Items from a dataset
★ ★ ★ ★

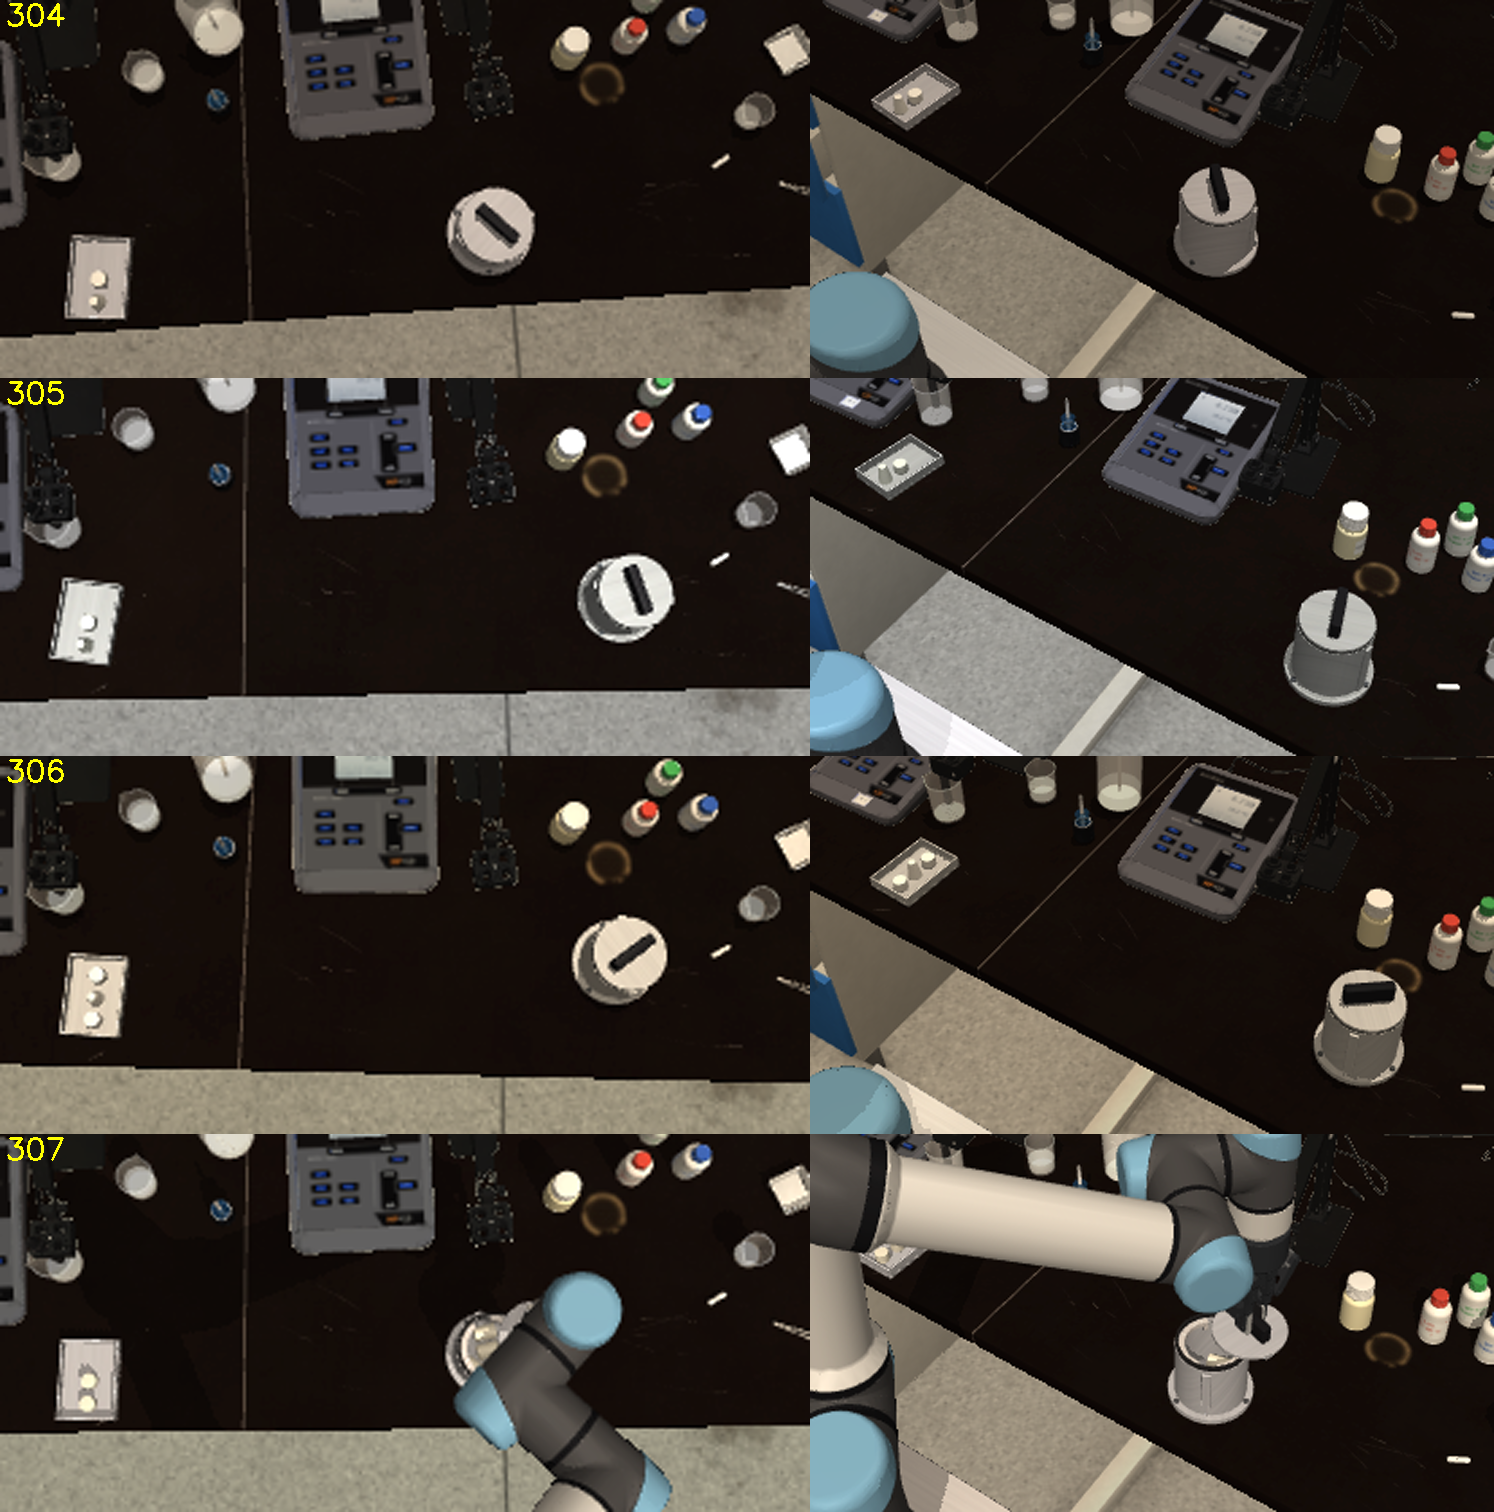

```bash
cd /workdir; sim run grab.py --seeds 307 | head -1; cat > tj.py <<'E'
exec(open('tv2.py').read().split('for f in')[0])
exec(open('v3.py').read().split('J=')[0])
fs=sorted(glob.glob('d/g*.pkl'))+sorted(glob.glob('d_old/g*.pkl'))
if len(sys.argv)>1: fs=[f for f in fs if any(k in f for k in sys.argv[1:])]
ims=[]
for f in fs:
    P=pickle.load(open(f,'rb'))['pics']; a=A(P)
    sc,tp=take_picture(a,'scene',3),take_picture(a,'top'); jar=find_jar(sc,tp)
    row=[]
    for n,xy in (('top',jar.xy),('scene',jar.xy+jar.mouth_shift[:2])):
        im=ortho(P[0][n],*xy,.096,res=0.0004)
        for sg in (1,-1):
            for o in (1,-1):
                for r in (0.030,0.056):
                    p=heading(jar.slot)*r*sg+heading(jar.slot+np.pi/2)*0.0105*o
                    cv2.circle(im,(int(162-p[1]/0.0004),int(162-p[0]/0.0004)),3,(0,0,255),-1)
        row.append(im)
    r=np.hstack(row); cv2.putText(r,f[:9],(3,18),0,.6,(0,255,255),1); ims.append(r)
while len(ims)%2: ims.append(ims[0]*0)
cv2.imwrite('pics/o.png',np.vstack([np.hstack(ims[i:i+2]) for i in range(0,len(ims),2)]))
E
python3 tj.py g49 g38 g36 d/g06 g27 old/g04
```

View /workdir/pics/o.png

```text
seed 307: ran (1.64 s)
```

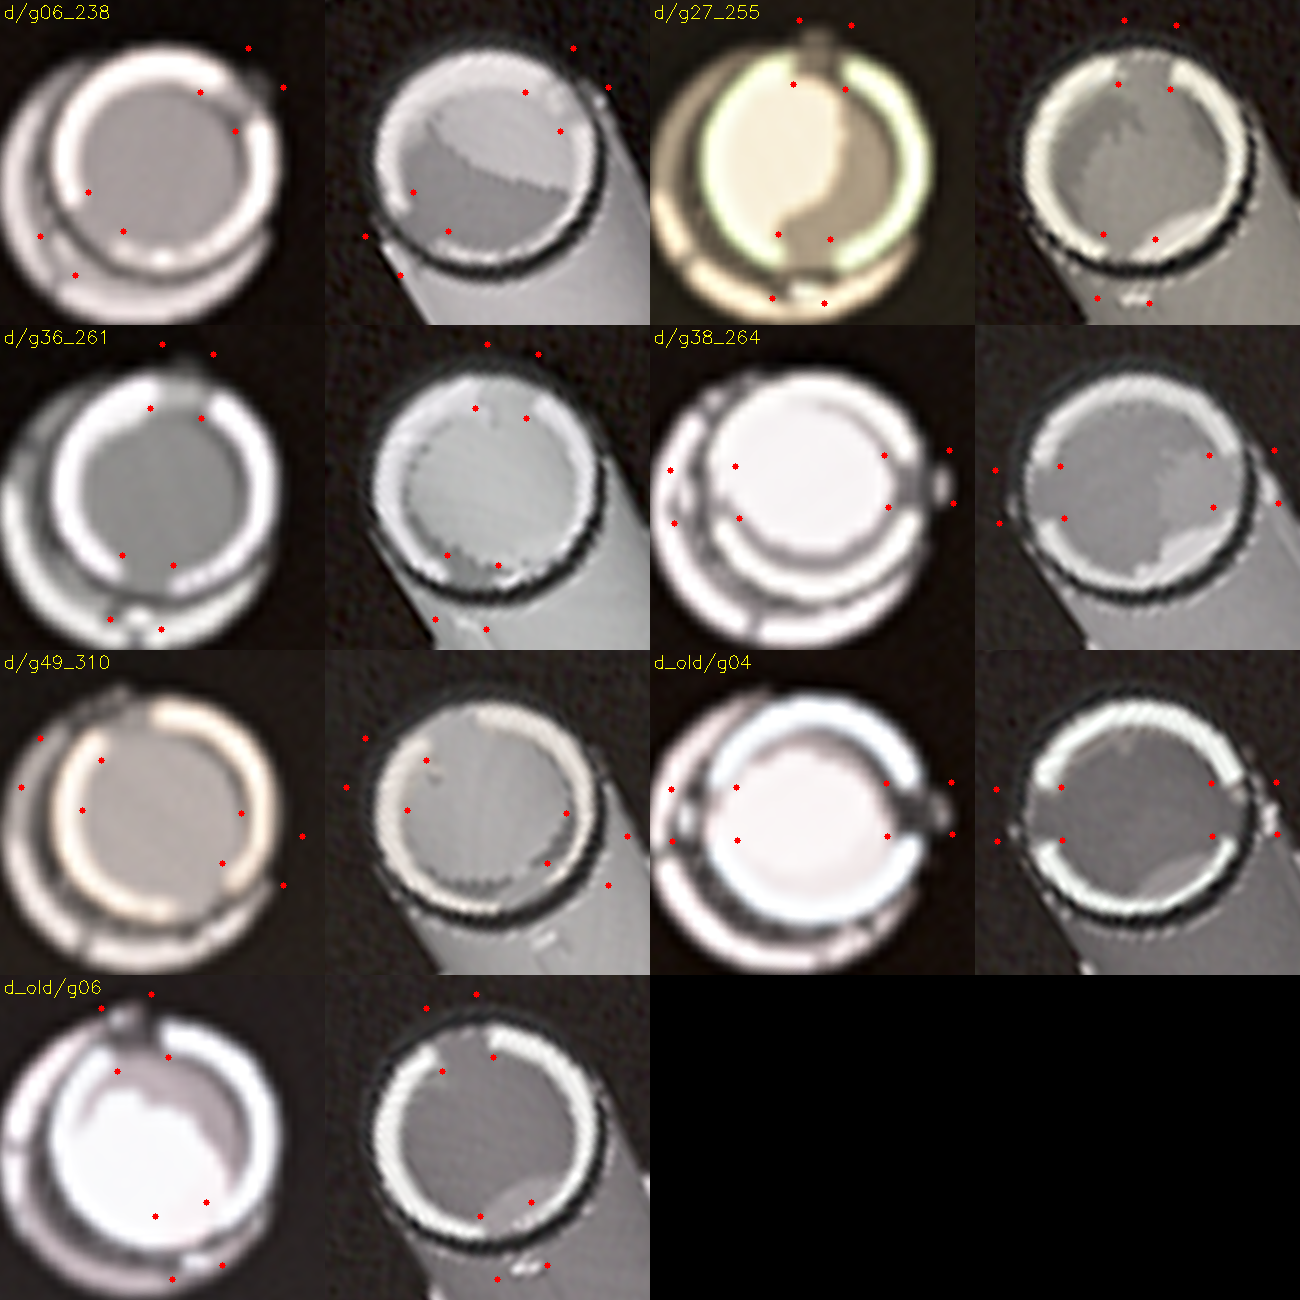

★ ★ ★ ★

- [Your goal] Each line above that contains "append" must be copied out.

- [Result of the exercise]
        row.append(im)
    r=np.hstack(row); cv2.putText(r,f[:9],(3,18),0,.6,(0,255,255),1); ims.append(r)
while len(ims)%2: ims.append(ims[0]*0)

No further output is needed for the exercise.